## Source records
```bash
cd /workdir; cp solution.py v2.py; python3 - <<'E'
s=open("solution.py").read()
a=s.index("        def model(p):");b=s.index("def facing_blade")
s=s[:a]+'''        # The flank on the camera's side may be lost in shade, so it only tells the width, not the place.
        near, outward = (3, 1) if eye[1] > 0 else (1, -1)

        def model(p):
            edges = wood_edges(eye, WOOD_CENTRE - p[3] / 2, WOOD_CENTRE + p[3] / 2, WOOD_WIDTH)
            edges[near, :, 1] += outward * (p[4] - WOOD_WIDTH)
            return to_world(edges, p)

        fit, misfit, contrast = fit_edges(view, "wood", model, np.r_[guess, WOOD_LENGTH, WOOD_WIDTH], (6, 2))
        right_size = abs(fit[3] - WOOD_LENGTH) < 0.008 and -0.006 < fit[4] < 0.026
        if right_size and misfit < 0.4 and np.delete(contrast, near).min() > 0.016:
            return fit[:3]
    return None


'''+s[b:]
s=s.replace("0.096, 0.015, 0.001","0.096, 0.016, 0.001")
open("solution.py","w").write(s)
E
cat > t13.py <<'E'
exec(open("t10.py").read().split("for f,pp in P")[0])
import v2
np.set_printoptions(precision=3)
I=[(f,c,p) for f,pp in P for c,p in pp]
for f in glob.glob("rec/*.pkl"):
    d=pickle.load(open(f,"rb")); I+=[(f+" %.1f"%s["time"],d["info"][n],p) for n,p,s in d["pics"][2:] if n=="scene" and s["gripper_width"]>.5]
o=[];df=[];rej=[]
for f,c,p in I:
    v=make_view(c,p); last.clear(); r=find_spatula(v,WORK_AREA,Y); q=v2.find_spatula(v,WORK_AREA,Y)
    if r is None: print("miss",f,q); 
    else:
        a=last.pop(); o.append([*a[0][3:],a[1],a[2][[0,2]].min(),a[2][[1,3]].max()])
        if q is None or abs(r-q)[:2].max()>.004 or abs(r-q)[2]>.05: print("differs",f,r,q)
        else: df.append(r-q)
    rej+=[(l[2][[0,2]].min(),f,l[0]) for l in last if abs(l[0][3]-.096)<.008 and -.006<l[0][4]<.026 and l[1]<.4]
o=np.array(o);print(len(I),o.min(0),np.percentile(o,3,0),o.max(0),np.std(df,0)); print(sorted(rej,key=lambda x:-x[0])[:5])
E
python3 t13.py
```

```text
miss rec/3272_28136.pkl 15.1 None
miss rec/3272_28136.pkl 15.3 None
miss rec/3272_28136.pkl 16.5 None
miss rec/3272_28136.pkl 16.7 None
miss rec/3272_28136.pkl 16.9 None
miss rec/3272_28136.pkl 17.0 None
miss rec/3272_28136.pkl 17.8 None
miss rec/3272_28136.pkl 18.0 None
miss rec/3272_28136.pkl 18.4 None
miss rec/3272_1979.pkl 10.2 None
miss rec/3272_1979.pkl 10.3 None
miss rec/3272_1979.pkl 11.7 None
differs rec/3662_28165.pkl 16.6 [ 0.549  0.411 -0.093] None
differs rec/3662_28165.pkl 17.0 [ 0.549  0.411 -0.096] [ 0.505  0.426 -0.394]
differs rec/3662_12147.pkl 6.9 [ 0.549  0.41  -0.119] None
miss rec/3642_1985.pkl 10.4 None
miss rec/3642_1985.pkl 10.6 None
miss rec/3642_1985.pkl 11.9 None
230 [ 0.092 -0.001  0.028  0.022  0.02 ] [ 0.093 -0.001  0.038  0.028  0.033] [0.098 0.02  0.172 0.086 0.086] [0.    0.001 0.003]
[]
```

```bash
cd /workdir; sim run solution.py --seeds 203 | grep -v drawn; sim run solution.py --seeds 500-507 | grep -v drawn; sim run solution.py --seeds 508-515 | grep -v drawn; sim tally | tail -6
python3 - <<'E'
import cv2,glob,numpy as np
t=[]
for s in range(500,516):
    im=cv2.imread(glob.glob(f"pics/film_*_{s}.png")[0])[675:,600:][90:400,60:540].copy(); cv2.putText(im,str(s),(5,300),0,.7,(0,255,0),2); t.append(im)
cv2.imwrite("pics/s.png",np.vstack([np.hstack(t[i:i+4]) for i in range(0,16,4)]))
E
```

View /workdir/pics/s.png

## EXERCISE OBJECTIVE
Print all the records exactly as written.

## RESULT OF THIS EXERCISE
```bash
cd /workdir; cp solution.py v2.py; python3 - <<'E'
s=open("solution.py").read()
a=s.index("        def model(p):");b=s.index("def facing_blade")
s=s[:a]+'''        # The flank on the camera's side may be lost in shade, so it only tells the width, not the place.
        near, outward = (3, 1) if eye[1] > 0 else (1, -1)

        def model(p):
            edges = wood_edges(eye, WOOD_CENTRE - p[3] / 2, WOOD_CENTRE + p[3] / 2, WOOD_WIDTH)
            edges[near, :, 1] += outward * (p[4] - WOOD_WIDTH)
            return to_world(edges, p)

        fit, misfit, contrast = fit_edges(view, "wood", model, np.r_[guess, WOOD_LENGTH, WOOD_WIDTH], (6, 2))
        right_size = abs(fit[3] - WOOD_LENGTH) < 0.008 and -0.006 < fit[4] < 0.026
        if right_size and misfit < 0.4 and np.delete(contrast, near).min() > 0.016:
            return fit[:3]
    return None


'''+s[b:]
s=s.replace("0.096, 0.015, 0.001","0.096, 0.016, 0.001")
open("solution.py","w").write(s)
E
cat > t13.py <<'E'
exec(open("t10.py").read().split("for f,pp in P")[0])
import v2
np.set_printoptions(precision=3)
I=[(f,c,p) for f,pp in P for c,p in pp]
for f in glob.glob("rec/*.pkl"):
    d=pickle.load(open(f,"rb")); I+=[(f+" %.1f"%s["time"],d["info"][n],p) for n,p,s in d["pics"][2:] if n=="scene" and s["gripper_width"]>.5]
o=[];df=[];rej=[]
for f,c,p in I:
    v=make_view(c,p); last.clear(); r=find_spatula(v,WORK_AREA,Y); q=v2.find_spatula(v,WORK_AREA,Y)
    if r is None: print("miss",f,q); 
    else:
        a=last.pop(); o.append([*a[0][3:],a[1],a[2][[0,2]].min(),a[2][[1,3]].max()])
        if q is None or abs(r-q)[:2].max()>.004 or abs(r-q)[2]>.05: print("differs",f,r,q)
        else: df.append(r-q)
    rej+=[(l[2][[0,2]].min(),f,l[0]) for l in last if abs(l[0][3]-.096)<.008 and -.006<l[0][4]<.026 and l[1]<.4]
o=np.array(o);print(len(I),o.min(0),np.percentile(o,3,0),o.max(0),np.std(df,0)); print(sorted(rej,key=lambda x:-x[0])[:5])
E
python3 t13.py
```

```text
miss rec/3272_28136.pkl 15.1 None
miss rec/3272_28136.pkl 15.3 None
miss rec/3272_28136.pkl 16.5 None
miss rec/3272_28136.pkl 16.7 None
miss rec/3272_28136.pkl 16.9 None
miss rec/3272_28136.pkl 17.0 None
miss rec/3272_28136.pkl 17.8 None
miss rec/3272_28136.pkl 18.0 None
miss rec/3272_28136.pkl 18.4 None
miss rec/3272_1979.pkl 10.2 None
miss rec/3272_1979.pkl 10.3 None
miss rec/3272_1979.pkl 11.7 None
differs rec/3662_28165.pkl 16.6 [ 0.549  0.411 -0.093] None
differs rec/3662_28165.pkl 17.0 [ 0.549  0.411 -0.096] [ 0.505  0.426 -0.394]
differs rec/3662_12147.pkl 6.9 [ 0.549  0.41  -0.119] None
miss rec/3642_1985.pkl 10.4 None
miss rec/3642_1985.pkl 10.6 None
miss rec/3642_1985.pkl 11.9 None
230 [ 0.092 -0.001  0.028  0.022  0.02 ] [ 0.093 -0.001  0.038  0.028  0.033] [0.098 0.02  0.172 0.086 0.086] [0.    0.001 0.003]
[]
```

```bash
cd /workdir; sim run solution.py --seeds 203 | grep -v drawn; sim run solution.py --seeds 500-507 | grep -v drawn; sim run solution.py --seeds 508-515 | grep -v drawn; sim tally | tail -6
python3 - <<'E'
import cv2,glob,numpy as np
t=[]
for s in range(500,516):
    im=cv2.imread(glob.glob(f"pics/film_*_{s}.png")[0])[675:,600:][90:400,60:540].copy(); cv2.putText(im,str(s),(5,300),0,.7,(0,255,0),2); t.append(im)
cv2.imwrite("pics/s.png",np.vstack([np.hstack(t[i:i+4]) for i in range(0,16,4)]))
E
```

View /workdir/pics/s.png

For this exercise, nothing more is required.